I see from your penultimate paragraph you read the links in Durstan’s article about how statistical significance and functional information could be assessed and I agree with your comment that this “has a ways to go”. I think this is only an early step and there is a lot to learn about what information is and how it is measured. Information theory really only began in 1948 with Claude Shannon and while that is a lifetime for most of us here it is really quite recently in terms of development of a scientific discipline. Even Shannon acknowledged that his measure of information had nothing to do with meaning, whereas functional information is very much to do with information.
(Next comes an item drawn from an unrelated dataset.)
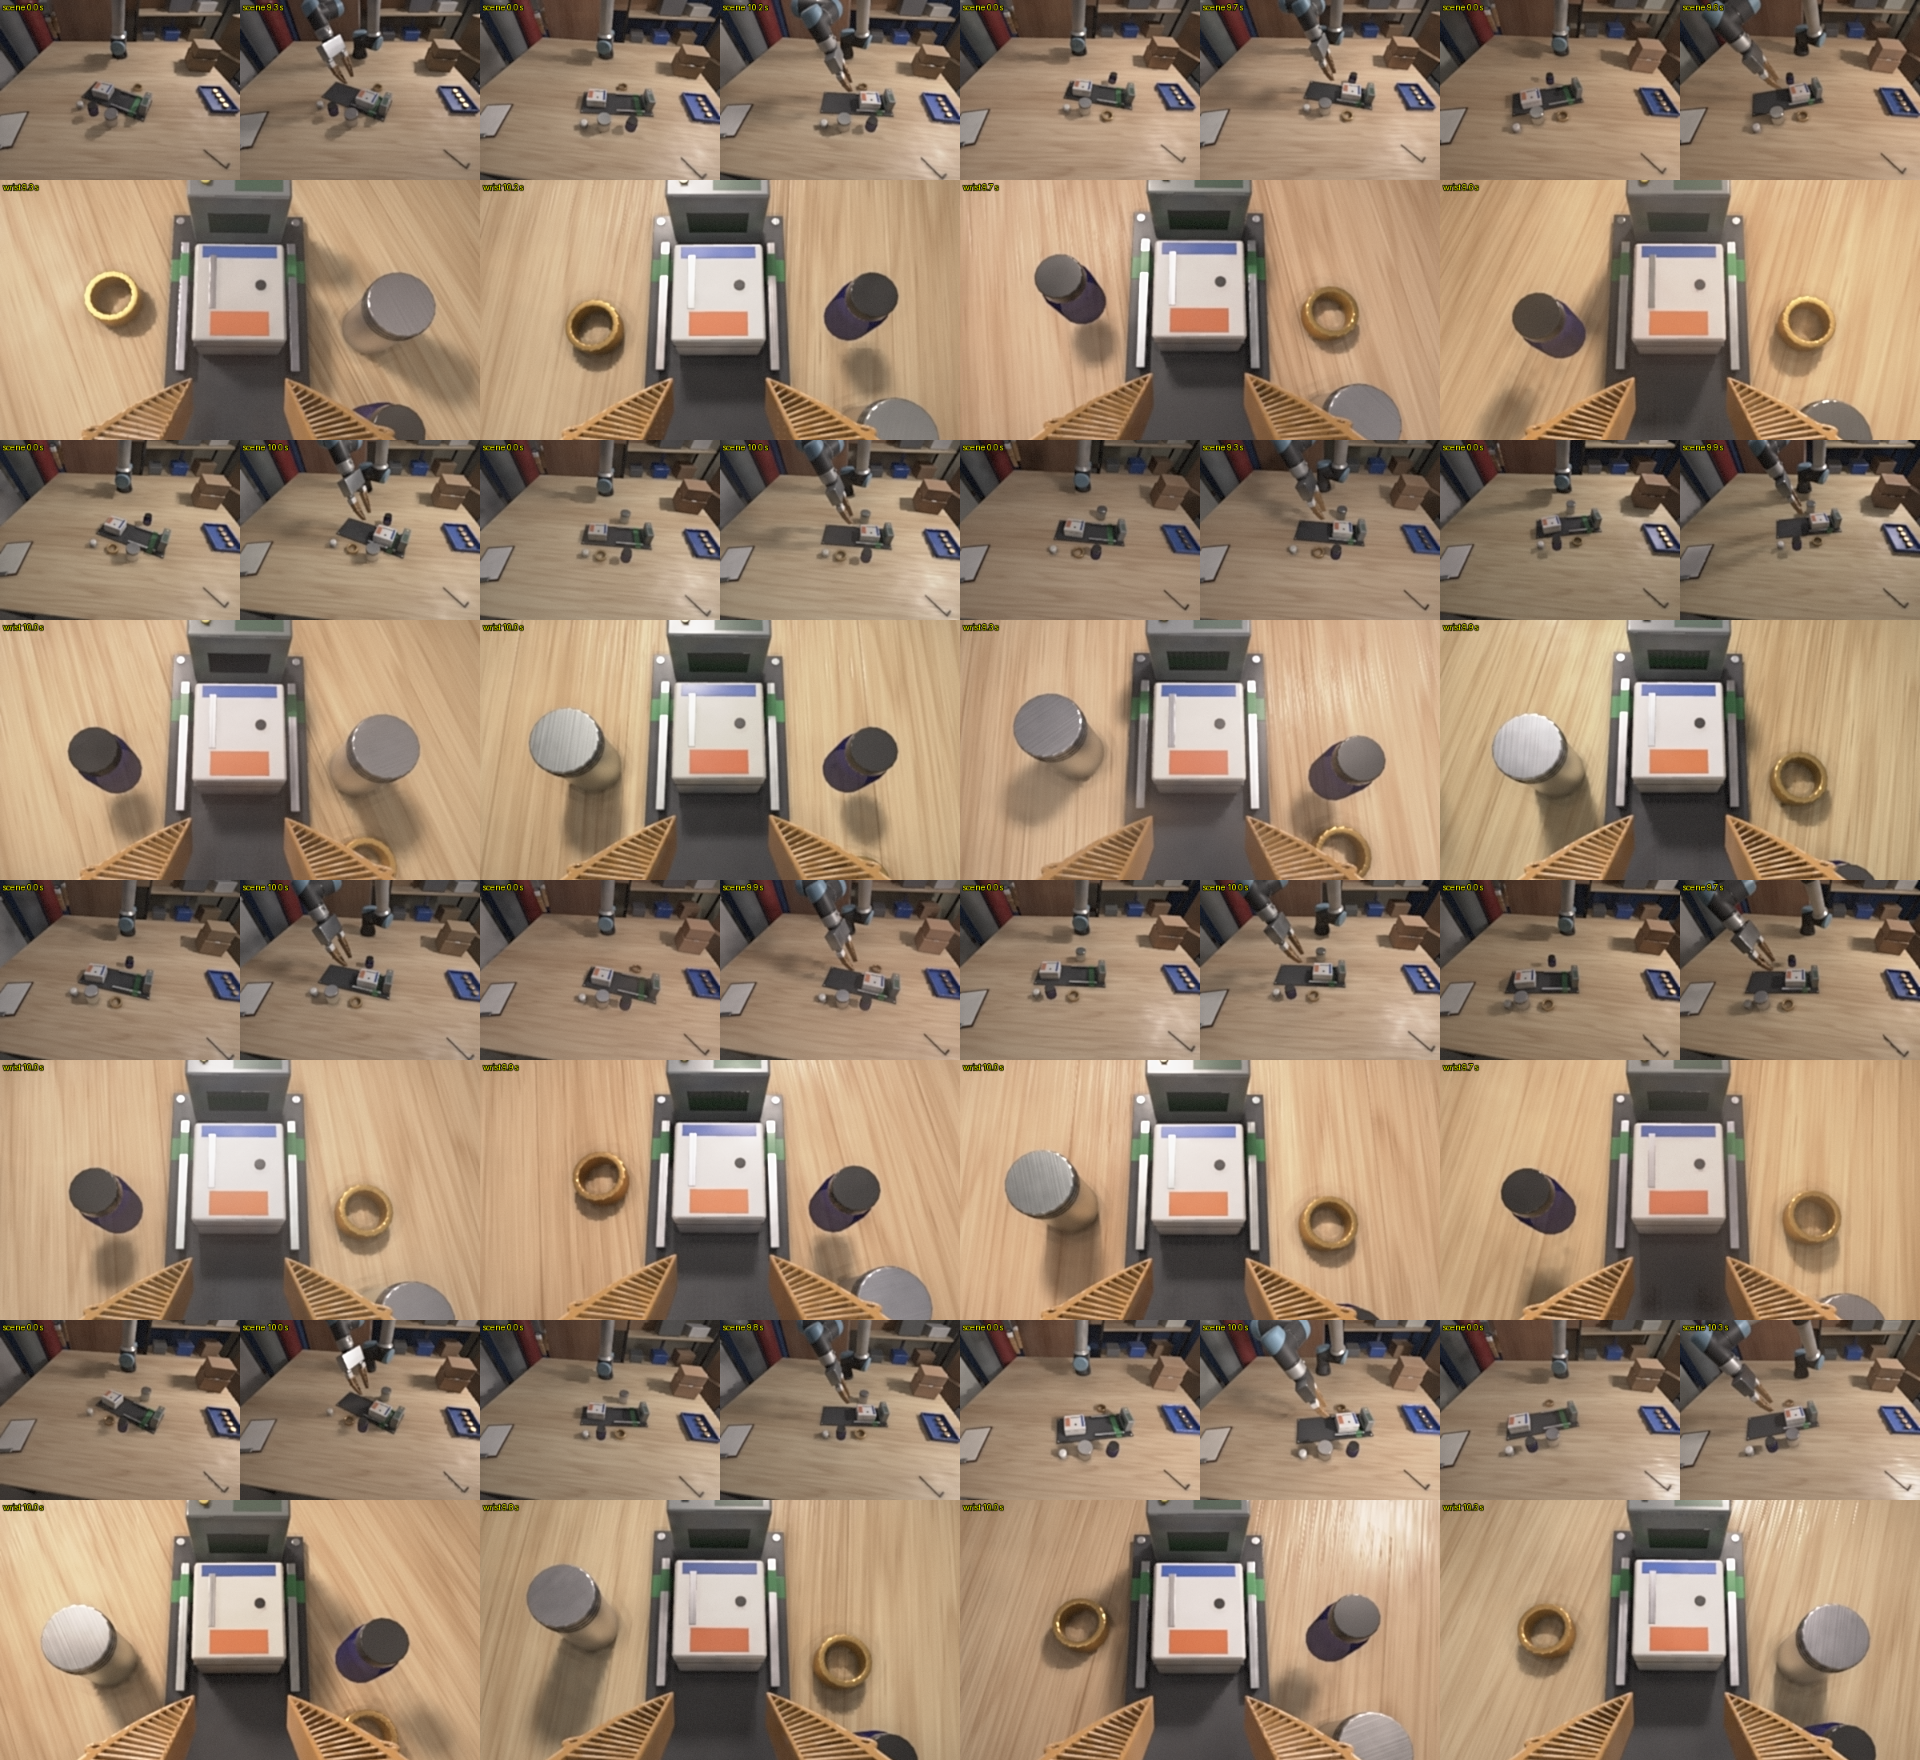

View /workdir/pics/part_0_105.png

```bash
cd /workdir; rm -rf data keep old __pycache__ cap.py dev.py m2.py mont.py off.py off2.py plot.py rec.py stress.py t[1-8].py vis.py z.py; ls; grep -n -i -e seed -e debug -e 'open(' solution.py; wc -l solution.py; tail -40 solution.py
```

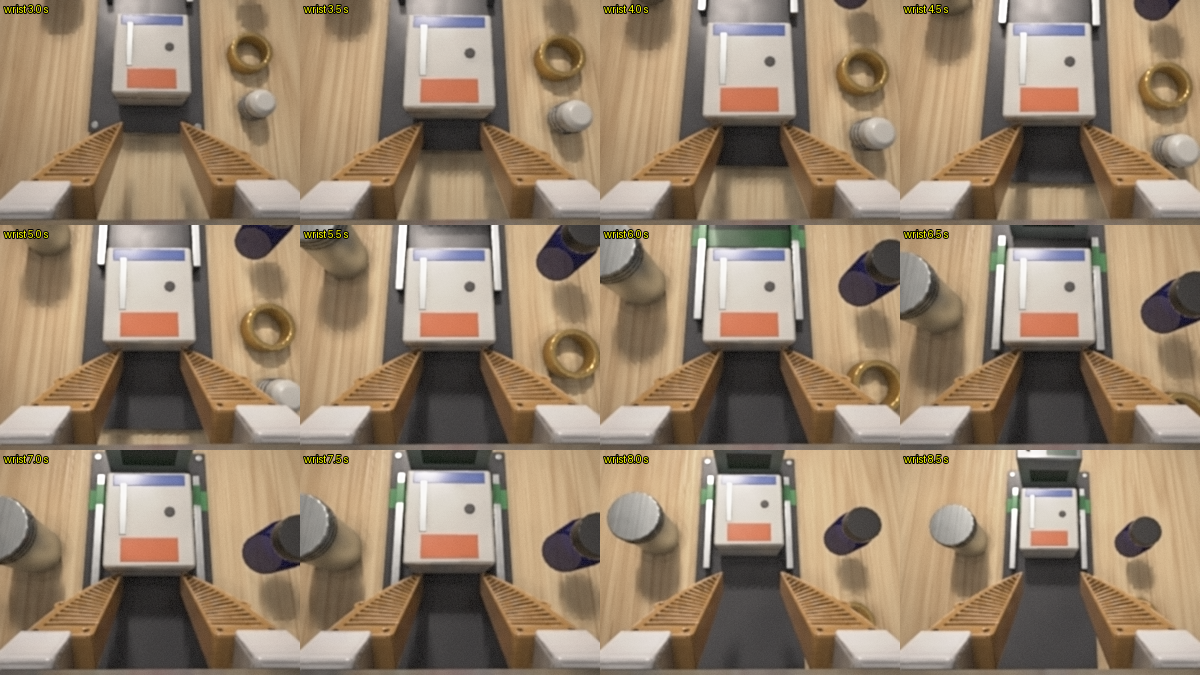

Now regarding your stone arches. (I’ve only seen pictures but they look magnificent.) We need to distinguish between information about and information in something. It would take an enormous amount of information about the object to completely describe one of those arches. But is there “information in” the object? We might be able to derive some information about the geological processes that deposited the rock but that is not directly encoded in the rock. We might be able to derive some information about the erosion process that shaped it but again that is not encoded in the shape. On the other hand genetic information is clearly encoded IN the sequences of bases in functional DNA. There is a code and we can read a codon and match it to an amino acid.
Similarly we could produce information about a stretch of DNA which might truly be junk and not encode any biological information. Even describing it by the CAGT base sequence is still only a shorthand notation and like the stone arch we could could produce an enormous amount of information describing the position and type of every atom in the sequence but still not increase the information it encodes.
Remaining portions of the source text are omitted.